The three subplots of the show involve Iran, Afghanistan and Iraq, the latter two of which are pushed into the faded background. What instead drives the show is the loving, though troubled, relationship between the Wylers; the incident involving the British warship that places Iran in the crosshairs of a UK-US military strike; and the eventual revelation that Russia might have been behind it all. This is plenty to sustain the drama for the eight episodes of the show’s first season.  

Pushed into the background

The plot draws our attention to Kate navigating with verve and panache, mixed with an endearing lack of confidence, between the US president (Michael McKean) and the British prime minister (Rory Kinnear) to prevent a rash military response against Iran when the facts are still not clear.

It turns out that she and her husband have a backdoor connection to the deputy foreign minister of Iran, who assures them his country is not behind the attack. To show their goodwill, the Iranians tell Hal that they have called off a planned assassination of a retired US general in retaliation for the killing of General Qassem Soleimani.  

You really should tip your hat to any show that can bring former US President Donald Trump’s assassination of Soleimani into a romantic comedy plot. Chapeau!  

What the script pushes into the deep background is the fact that Kate had served in Baghdad, Beirut and Islamabad as a hands-on American diplomat. Before her reassignment as US ambassador to the UK, she was on her way to Afghanistan after the US withdrawal, and she still feels guilt over the Afghan native informers and collaborators left behind. 

We have no clue what happened to those native informers left behind at the mercy of the Taliban's vengeance.
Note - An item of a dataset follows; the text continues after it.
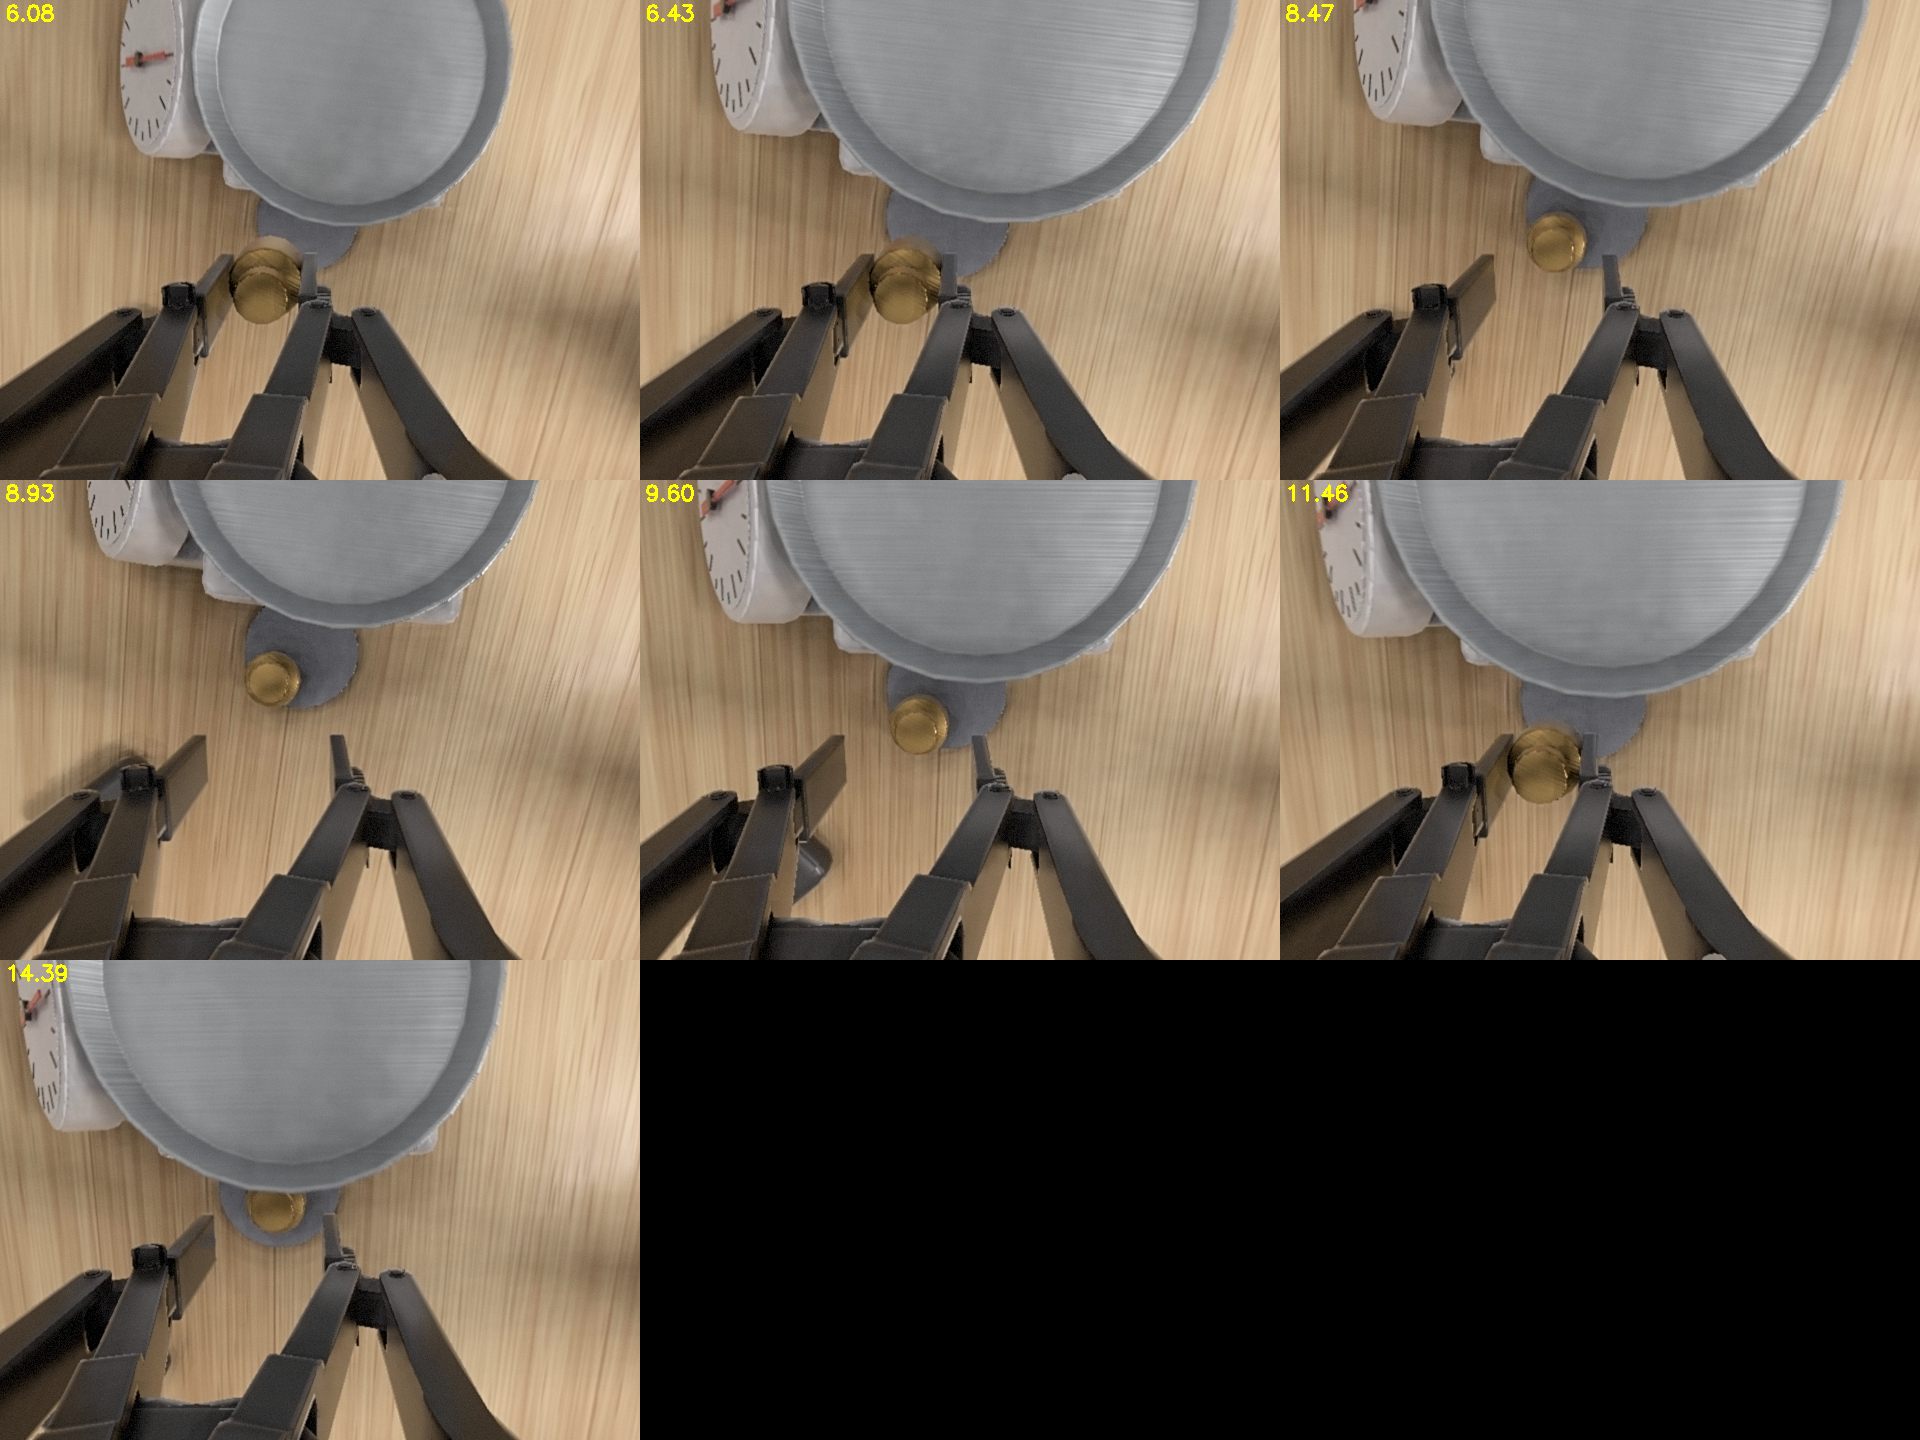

Even deeper into oblivion is cast the fate of Iraq

In an encounter with Iran’s ambassador to the UK, we can hear Kate try to mumble a few Persian words, displaying the extent of her knowledge of “the locals”.  

As Iraq and Afghanistan are pushed into the barely evident background, the story opts to explore Kate’s sexual attraction to UK Foreign Secretary Austin Dennison (David Gyasi), while her husband is also briefly distracted by the foreign secretary’s available sister, Cecilia Dennison (T’Nia Miller). What drives the show well is the parallel stories between the dysfunctional marriage of the Wylers and the dysfunctional diplomatic dance between the US and UK, and between them and the rest of the world.  

As the troubled white couple and their respective dalliances with two Black British siblings simmers blissfully apace, the plot moves to focus on a Russian mercenary army that might have been behind the attack on the British warship - done in a way to implicate Iran.  

The marriage is collapsing, as are the special relations between the US and UK, while Kate and her husband try to finagle a way for things not to get out of hand. The Iranian presence in the geopolitics of the region is alive and kicking, receiving more airtime as the wrongly accused perpetrator of an attack on a British warship. 

The first season of the show ends abruptly, with the cliffhanger that a much more sinister plot might have been cooked up at 10 Downing Street.  

Soft-power tool

As we watch the show, if we were to bring the three suppressed subplots forward and put the romantic comedy on pause, it would inadvertently turn into a commentary on US and UK foreign policies, portraying them as a dysfunctional marriage with the rest of the world.

Except for a powwow in the penultimate episode of the first season between Kate and one of her colleagues from her time in Afghanistan, we have no clue what happened to those native informers left behind at the mercy of the Taliban’s vengeance. Even deeper into oblivion is cast the fate of Iraq, where Kate also served.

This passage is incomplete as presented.